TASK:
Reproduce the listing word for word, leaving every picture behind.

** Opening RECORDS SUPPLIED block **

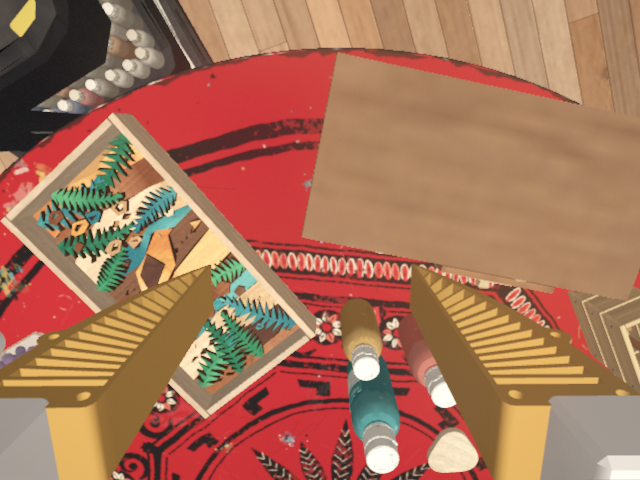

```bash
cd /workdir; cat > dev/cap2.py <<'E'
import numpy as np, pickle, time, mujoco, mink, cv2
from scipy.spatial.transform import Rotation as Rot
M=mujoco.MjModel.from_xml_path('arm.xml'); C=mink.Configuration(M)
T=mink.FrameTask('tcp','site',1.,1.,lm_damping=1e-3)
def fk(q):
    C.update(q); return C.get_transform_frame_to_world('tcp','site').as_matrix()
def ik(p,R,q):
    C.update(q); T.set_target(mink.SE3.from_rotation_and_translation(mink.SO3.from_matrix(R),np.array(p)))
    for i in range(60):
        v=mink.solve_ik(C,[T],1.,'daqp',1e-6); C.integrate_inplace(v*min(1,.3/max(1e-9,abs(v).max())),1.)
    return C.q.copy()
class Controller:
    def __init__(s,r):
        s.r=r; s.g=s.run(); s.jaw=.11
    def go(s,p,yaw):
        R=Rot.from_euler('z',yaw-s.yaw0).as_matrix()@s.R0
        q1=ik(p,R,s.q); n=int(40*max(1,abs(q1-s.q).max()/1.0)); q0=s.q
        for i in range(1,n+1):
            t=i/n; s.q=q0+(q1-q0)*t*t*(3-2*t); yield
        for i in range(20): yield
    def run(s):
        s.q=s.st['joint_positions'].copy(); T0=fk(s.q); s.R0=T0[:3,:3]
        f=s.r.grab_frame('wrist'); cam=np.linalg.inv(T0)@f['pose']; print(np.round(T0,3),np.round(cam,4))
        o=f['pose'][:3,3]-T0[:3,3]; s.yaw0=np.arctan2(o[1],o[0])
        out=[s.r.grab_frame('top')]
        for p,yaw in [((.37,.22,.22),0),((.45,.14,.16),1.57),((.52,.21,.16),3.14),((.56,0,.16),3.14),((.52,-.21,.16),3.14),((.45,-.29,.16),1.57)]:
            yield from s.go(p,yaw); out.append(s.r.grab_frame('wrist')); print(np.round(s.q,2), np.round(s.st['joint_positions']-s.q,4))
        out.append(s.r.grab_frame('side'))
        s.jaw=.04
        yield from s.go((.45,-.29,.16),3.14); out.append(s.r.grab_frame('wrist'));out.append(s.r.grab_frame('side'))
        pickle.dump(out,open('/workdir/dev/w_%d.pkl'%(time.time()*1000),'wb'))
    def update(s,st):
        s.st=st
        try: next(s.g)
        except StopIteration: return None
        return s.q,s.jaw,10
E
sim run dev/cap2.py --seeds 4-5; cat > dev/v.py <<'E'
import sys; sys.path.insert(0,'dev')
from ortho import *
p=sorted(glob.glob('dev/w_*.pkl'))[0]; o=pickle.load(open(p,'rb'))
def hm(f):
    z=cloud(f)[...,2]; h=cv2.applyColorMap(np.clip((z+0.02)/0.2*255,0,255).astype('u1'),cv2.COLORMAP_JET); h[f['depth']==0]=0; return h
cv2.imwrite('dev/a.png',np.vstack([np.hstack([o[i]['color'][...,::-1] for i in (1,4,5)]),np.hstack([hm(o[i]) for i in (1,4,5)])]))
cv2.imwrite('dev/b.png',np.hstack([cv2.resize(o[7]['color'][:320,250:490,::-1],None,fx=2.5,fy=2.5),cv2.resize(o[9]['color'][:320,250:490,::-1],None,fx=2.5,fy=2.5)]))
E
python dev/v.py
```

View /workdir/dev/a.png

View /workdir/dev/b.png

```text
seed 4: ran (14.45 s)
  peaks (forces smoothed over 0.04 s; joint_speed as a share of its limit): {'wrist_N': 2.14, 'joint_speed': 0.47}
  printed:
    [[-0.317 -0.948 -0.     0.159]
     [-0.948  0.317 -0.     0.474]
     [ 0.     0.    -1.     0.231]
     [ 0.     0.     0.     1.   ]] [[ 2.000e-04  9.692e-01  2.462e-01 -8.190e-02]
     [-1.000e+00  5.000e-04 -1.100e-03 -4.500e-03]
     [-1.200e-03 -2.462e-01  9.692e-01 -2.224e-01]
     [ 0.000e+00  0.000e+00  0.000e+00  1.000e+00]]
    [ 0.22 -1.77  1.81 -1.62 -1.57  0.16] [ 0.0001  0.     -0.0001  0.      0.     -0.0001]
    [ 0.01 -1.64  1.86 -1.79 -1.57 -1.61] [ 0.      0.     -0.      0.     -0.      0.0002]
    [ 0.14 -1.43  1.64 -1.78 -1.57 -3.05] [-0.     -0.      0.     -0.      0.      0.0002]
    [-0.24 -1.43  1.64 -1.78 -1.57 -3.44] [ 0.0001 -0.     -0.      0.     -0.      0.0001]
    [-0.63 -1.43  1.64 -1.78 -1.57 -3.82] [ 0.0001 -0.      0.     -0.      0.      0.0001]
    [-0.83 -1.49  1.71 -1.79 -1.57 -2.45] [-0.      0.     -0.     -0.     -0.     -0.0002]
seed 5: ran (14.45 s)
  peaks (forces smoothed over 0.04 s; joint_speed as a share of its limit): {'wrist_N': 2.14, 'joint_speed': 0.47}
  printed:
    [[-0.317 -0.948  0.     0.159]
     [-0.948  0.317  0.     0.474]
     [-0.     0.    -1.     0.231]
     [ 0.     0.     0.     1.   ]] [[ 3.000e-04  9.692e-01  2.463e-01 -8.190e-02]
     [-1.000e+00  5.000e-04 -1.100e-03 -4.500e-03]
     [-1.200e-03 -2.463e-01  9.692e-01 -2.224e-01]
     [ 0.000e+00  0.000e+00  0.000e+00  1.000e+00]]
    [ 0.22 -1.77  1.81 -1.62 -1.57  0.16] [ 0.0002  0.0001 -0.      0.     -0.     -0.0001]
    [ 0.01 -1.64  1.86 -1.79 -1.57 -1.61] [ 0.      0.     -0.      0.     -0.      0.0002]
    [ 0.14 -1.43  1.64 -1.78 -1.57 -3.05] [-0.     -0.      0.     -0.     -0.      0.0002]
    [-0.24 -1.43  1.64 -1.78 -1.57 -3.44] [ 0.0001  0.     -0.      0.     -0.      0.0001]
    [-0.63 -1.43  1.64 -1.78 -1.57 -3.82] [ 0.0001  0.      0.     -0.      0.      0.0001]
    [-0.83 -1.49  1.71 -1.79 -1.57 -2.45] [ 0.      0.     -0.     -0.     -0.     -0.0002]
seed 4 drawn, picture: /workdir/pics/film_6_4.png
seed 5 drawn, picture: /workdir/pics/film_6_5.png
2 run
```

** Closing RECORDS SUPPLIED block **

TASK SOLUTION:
```bash
cd /workdir; cat > dev/cap2.py <<'E'
import numpy as np, pickle, time, mujoco, mink, cv2
from scipy.spatial.transform import Rotation as Rot
M=mujoco.MjModel.from_xml_path('arm.xml'); C=mink.Configuration(M)
T=mink.FrameTask('tcp','site',1.,1.,lm_damping=1e-3)
def fk(q):
    C.update(q); return C.get_transform_frame_to_world('tcp','site').as_matrix()
def ik(p,R,q):
    C.update(q); T.set_target(mink.SE3.from_rotation_and_translation(mink.SO3.from_matrix(R),np.array(p)))
    for i in range(60):
        v=mink.solve_ik(C,[T],1.,'daqp',1e-6); C.integrate_inplace(v*min(1,.3/max(1e-9,abs(v).max())),1.)
    return C.q.copy()
class Controller:
    def __init__(s,r):
        s.r=r; s.g=s.run(); s.jaw=.11
    def go(s,p,yaw):
        R=Rot.from_euler('z',yaw-s.yaw0).as_matrix()@s.R0
        q1=ik(p,R,s.q); n=int(40*max(1,abs(q1-s.q).max()/1.0)); q0=s.q
        for i in range(1,n+1):
            t=i/n; s.q=q0+(q1-q0)*t*t*(3-2*t); yield
        for i in range(20): yield
    def run(s):
        s.q=s.st['joint_positions'].copy(); T0=fk(s.q); s.R0=T0[:3,:3]
        f=s.r.grab_frame('wrist'); cam=np.linalg.inv(T0)@f['pose']; print(np.round(T0,3),np.round(cam,4))
        o=f['pose'][:3,3]-T0[:3,3]; s.yaw0=np.arctan2(o[1],o[0])
        out=[s.r.grab_frame('top')]
        for p,yaw in [((.37,.22,.22),0),((.45,.14,.16),1.57),((.52,.21,.16),3.14),((.56,0,.16),3.14),((.52,-.21,.16),3.14),((.45,-.29,.16),1.57)]:
            yield from s.go(p,yaw); out.append(s.r.grab_frame('wrist')); print(np.round(s.q,2), np.round(s.st['joint_positions']-s.q,4))
        out.append(s.r.grab_frame('side'))
        s.jaw=.04
        yield from s.go((.45,-.29,.16),3.14); out.append(s.r.grab_frame('wrist'));out.append(s.r.grab_frame('side'))
        pickle.dump(out,open('/workdir/dev/w_%d.pkl'%(time.time()*1000),'wb'))
    def update(s,st):
        s.st=st
        try: next(s.g)
        except StopIteration: return None
        return s.q,s.jaw,10
E
sim run dev/cap2.py --seeds 4-5; cat > dev/v.py <<'E'
import sys; sys.path.insert(0,'dev')
from ortho import *
p=sorted(glob.glob('dev/w_*.pkl'))[0]; o=pickle.load(open(p,'rb'))
def hm(f):
    z=cloud(f)[...,2]; h=cv2.applyColorMap(np.clip((z+0.02)/0.2*255,0,255).astype('u1'),cv2.COLORMAP_JET); h[f['depth']==0]=0; return h
cv2.imwrite('dev/a.png',np.vstack([np.hstack([o[i]['color'][...,::-1] for i in (1,4,5)]),np.hstack([hm(o[i]) for i in (1,4,5)])]))
cv2.imwrite('dev/b.png',np.hstack([cv2.resize(o[7]['color'][:320,250:490,::-1],None,fx=2.5,fy=2.5),cv2.resize(o[9]['color'][:320,250:490,::-1],None,fx=2.5,fy=2.5)]))
E
python dev/v.py
```

View /workdir/dev/a.png

View /workdir/dev/b.png

```text
seed 4: ran (14.45 s)
  peaks (forces smoothed over 0.04 s; joint_speed as a share of its limit): {'wrist_N': 2.14, 'joint_speed': 0.47}
  printed:
    [[-0.317 -0.948 -0.     0.159]
     [-0.948  0.317 -0.     0.474]
     [ 0.     0.    -1.     0.231]
     [ 0.     0.     0.     1.   ]] [[ 2.000e-04  9.692e-01  2.462e-01 -8.190e-02]
     [-1.000e+00  5.000e-04 -1.100e-03 -4.500e-03]
     [-1.200e-03 -2.462e-01  9.692e-01 -2.224e-01]
     [ 0.000e+00  0.000e+00  0.000e+00  1.000e+00]]
    [ 0.22 -1.77  1.81 -1.62 -1.57  0.16] [ 0.0001  0.     -0.0001  0.      0.     -0.0001]
    [ 0.01 -1.64  1.86 -1.79 -1.57 -1.61] [ 0.      0.     -0.      0.     -0.      0.0002]
    [ 0.14 -1.43  1.64 -1.78 -1.57 -3.05] [-0.     -0.      0.     -0.      0.      0.0002]
    [-0.24 -1.43  1.64 -1.78 -1.57 -3.44] [ 0.0001 -0.     -0.      0.     -0.      0.0001]
    [-0.63 -1.43  1.64 -1.78 -1.57 -3.82] [ 0.0001 -0.      0.     -0.      0.      0.0001]
    [-0.83 -1.49  1.71 -1.79 -1.57 -2.45] [-0.      0.     -0.     -0.     -0.     -0.0002]
seed 5: ran (14.45 s)
  peaks (forces smoothed over 0.04 s; joint_speed as a share of its limit): {'wrist_N': 2.14, 'joint_speed': 0.47}
  printed:
    [[-0.317 -0.948  0.     0.159]
     [-0.948  0.317  0.     0.474]
     [-0.     0.    -1.     0.231]
     [ 0.     0.     0.     1.   ]] [[ 3.000e-04  9.692e-01  2.463e-01 -8.190e-02]
     [-1.000e+00  5.000e-04 -1.100e-03 -4.500e-03]
     [-1.200e-03 -2.463e-01  9.692e-01 -2.224e-01]
     [ 0.000e+00  0.000e+00  0.000e+00  1.000e+00]]
    [ 0.22 -1.77  1.81 -1.62 -1.57  0.16] [ 0.0002  0.0001 -0.      0.     -0.     -0.0001]
    [ 0.01 -1.64  1.86 -1.79 -1.57 -1.61] [ 0.      0.     -0.      0.     -0.      0.0002]
    [ 0.14 -1.43  1.64 -1.78 -1.57 -3.05] [-0.     -0.      0.     -0.     -0.      0.0002]
    [-0.24 -1.43  1.64 -1.78 -1.57 -3.44] [ 0.0001  0.     -0.      0.     -0.      0.0001]
    [-0.63 -1.43  1.64 -1.78 -1.57 -3.82] [ 0.0001  0.      0.     -0.      0.      0.0001]
    [-0.83 -1.49  1.71 -1.79 -1.57 -2.45] [ 0.      0.     -0.     -0.     -0.     -0.0002]
seed 4 drawn, picture: /workdir/pics/film_6_4.png
seed 5 drawn, picture: /workdir/pics/film_6_5.png
2 run
```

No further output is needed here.